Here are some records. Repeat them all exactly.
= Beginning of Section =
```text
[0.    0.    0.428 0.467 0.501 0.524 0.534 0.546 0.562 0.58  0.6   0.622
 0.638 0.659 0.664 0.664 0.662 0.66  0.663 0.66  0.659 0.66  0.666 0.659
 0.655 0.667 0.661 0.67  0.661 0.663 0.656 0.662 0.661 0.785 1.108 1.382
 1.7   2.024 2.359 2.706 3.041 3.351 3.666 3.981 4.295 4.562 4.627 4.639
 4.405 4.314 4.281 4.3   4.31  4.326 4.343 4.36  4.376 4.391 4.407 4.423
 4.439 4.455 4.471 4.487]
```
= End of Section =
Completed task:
```text
[0.    0.    0.428 0.467 0.501 0.524 0.534 0.546 0.562 0.58  0.6   0.622
 0.638 0.659 0.664 0.664 0.662 0.66  0.663 0.66  0.659 0.66  0.666 0.659
 0.655 0.667 0.661 0.67  0.661 0.663 0.656 0.662 0.661 0.785 1.108 1.382
 1.7   2.024 2.359 2.706 3.041 3.351 3.666 3.981 4.295 4.562 4.627 4.639
 4.405 4.314 4.281 4.3   4.31  4.326 4.343 4.36  4.376 4.391 4.407 4.423
 4.439 4.455 4.471 4.487]
```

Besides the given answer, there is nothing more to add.